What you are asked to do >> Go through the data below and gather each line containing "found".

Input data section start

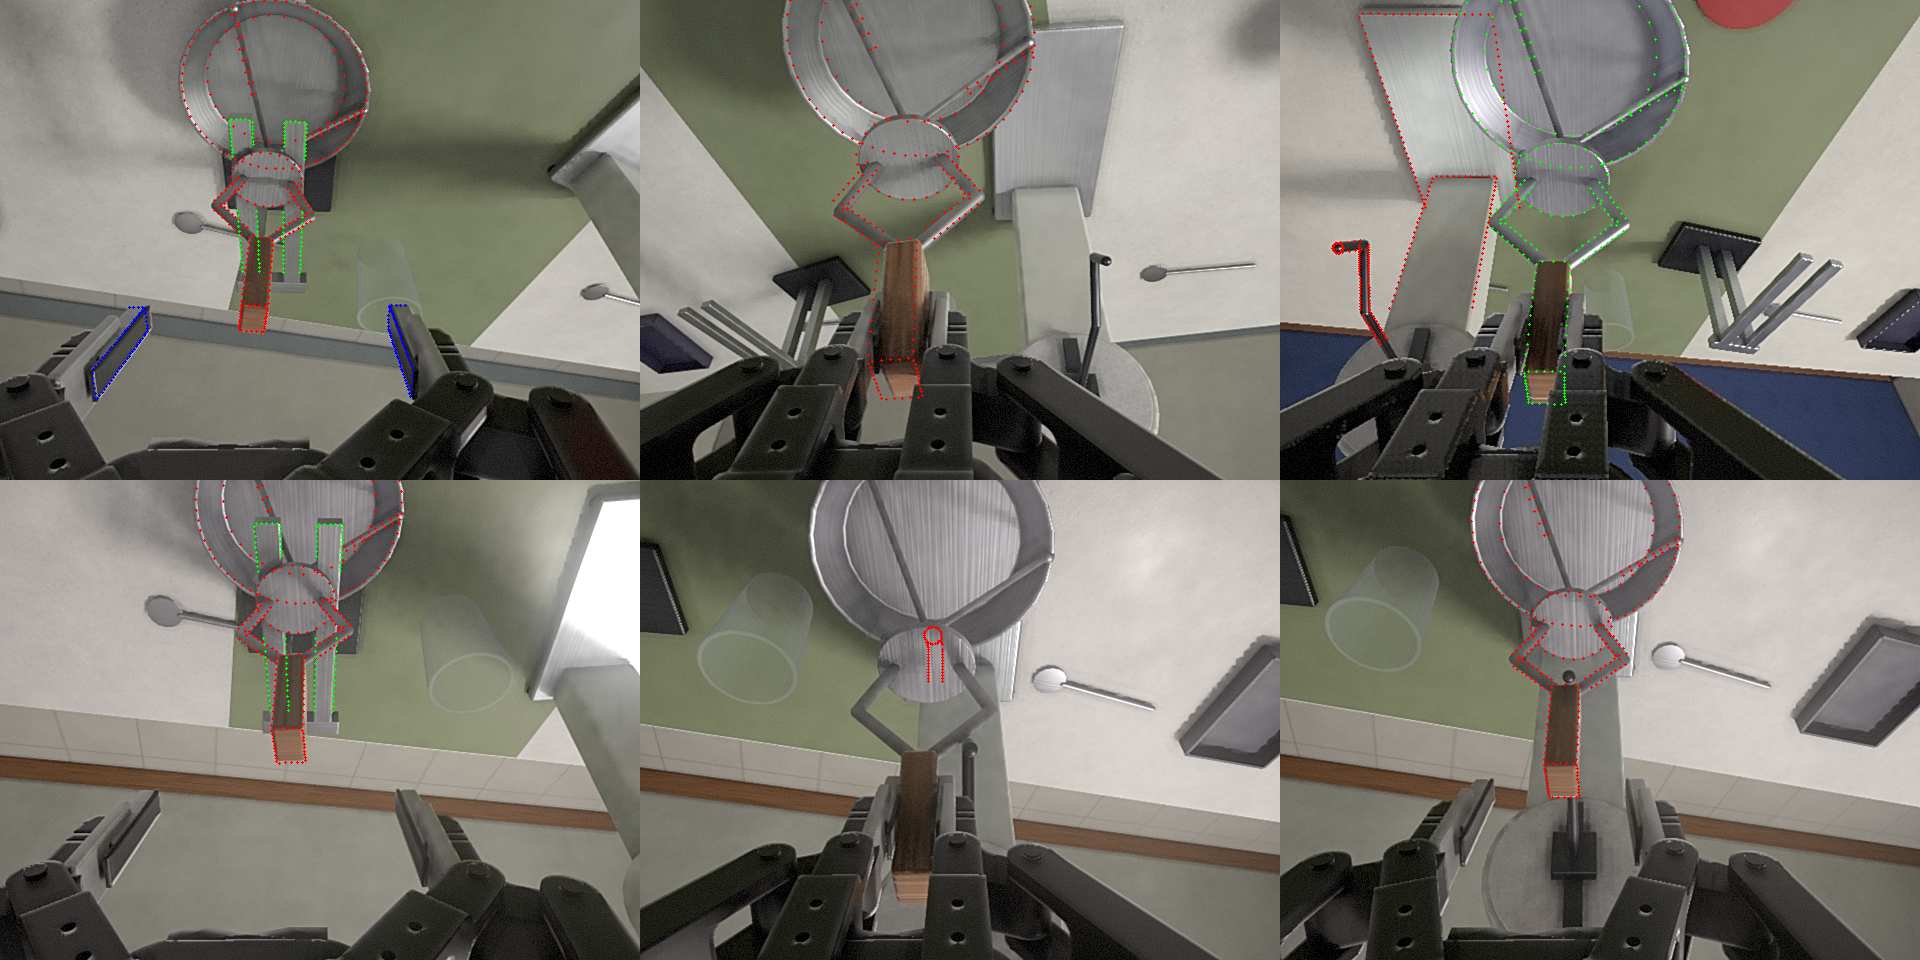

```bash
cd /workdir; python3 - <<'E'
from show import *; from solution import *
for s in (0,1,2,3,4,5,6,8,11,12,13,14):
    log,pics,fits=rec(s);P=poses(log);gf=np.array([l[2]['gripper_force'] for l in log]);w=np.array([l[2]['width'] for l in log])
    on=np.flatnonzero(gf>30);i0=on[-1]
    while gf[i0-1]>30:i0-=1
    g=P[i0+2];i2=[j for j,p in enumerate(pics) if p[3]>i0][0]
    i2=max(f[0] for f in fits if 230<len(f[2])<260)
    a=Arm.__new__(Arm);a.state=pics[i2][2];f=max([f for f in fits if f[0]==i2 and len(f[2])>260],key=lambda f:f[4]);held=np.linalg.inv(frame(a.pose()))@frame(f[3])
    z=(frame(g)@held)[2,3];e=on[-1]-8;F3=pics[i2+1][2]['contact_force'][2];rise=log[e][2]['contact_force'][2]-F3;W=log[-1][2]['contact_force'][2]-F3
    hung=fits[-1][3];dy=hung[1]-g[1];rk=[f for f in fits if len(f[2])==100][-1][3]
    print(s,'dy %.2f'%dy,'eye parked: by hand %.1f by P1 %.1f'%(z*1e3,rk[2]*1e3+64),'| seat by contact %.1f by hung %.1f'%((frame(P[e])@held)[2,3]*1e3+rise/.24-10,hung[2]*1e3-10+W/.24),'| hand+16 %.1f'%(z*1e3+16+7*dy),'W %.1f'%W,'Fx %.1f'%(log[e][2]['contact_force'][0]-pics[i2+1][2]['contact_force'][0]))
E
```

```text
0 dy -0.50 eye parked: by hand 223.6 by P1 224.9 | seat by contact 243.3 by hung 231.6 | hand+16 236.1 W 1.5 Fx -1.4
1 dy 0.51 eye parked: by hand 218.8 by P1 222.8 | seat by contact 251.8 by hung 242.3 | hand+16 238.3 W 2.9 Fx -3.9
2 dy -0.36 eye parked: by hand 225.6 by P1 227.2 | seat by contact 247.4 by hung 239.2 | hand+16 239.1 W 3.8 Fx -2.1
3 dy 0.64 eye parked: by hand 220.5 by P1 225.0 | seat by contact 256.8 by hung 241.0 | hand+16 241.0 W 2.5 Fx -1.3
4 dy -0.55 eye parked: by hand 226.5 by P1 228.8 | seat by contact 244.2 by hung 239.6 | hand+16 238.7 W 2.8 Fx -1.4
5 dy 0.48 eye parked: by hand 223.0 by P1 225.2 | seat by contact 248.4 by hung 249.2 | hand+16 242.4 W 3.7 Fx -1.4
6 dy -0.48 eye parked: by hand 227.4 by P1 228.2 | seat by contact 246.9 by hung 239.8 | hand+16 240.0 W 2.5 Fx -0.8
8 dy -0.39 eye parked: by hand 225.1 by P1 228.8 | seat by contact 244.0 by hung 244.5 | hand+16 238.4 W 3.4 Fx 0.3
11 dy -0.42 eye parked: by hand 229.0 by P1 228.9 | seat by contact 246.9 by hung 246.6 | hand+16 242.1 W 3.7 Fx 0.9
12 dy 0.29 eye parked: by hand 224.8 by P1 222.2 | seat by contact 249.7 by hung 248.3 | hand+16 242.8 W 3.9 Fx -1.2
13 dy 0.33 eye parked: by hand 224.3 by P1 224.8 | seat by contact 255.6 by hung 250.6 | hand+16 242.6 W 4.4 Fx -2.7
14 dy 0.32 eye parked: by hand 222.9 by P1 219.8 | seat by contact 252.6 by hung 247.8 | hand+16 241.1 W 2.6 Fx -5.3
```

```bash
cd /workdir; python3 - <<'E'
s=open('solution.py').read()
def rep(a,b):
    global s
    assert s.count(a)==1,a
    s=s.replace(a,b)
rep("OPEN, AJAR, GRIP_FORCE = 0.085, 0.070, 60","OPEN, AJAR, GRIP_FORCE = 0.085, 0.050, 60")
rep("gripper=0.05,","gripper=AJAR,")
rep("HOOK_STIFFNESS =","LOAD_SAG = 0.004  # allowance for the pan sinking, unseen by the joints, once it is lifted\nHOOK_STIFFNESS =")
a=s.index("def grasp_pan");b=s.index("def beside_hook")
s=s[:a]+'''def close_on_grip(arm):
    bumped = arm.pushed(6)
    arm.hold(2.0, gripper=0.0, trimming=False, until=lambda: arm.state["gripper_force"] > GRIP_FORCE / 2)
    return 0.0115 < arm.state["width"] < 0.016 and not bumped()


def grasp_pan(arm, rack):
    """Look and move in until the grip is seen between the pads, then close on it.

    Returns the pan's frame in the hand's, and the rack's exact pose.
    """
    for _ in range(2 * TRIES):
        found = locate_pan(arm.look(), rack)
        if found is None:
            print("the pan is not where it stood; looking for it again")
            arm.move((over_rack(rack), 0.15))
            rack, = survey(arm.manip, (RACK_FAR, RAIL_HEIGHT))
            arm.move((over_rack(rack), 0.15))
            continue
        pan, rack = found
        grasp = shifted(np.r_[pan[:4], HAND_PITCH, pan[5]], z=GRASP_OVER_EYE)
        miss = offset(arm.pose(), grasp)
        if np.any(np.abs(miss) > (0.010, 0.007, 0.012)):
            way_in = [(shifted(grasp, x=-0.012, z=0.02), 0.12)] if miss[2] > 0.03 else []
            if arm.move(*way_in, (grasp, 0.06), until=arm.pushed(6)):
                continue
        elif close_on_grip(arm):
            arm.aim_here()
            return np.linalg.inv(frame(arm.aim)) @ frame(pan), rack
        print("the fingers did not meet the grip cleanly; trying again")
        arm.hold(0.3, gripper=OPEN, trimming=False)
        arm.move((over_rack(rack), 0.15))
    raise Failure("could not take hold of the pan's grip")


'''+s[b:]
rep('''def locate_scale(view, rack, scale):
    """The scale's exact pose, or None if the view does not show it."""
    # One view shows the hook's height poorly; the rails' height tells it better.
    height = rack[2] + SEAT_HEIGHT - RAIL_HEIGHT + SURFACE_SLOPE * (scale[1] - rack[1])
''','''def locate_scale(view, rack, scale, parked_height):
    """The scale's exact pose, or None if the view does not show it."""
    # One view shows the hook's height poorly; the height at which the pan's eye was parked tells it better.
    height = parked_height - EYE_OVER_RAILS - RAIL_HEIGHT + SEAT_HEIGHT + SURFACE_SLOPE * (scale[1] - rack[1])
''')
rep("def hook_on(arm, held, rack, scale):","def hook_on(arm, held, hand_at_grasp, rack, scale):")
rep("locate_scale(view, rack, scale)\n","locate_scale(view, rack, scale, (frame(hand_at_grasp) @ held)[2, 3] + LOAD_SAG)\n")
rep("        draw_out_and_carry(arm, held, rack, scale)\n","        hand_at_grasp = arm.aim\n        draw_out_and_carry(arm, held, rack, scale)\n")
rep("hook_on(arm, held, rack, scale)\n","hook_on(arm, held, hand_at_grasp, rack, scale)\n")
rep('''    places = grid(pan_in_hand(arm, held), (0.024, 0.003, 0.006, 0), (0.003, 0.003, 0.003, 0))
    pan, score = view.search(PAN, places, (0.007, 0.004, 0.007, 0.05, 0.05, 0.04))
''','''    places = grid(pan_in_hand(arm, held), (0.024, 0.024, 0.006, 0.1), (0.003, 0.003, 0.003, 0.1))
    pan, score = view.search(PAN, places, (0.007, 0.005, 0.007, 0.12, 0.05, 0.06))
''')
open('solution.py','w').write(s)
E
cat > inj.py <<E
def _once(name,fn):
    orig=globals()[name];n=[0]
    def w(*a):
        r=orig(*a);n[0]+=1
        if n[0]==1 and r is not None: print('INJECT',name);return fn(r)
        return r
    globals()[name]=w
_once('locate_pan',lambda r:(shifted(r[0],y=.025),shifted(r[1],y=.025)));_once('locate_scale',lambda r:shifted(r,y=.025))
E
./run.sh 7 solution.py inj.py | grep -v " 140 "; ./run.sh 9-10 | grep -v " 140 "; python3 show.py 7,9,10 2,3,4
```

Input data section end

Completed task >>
        found = locate_pan(arm.look(), rack)
        if found is None:
        pan, rack = found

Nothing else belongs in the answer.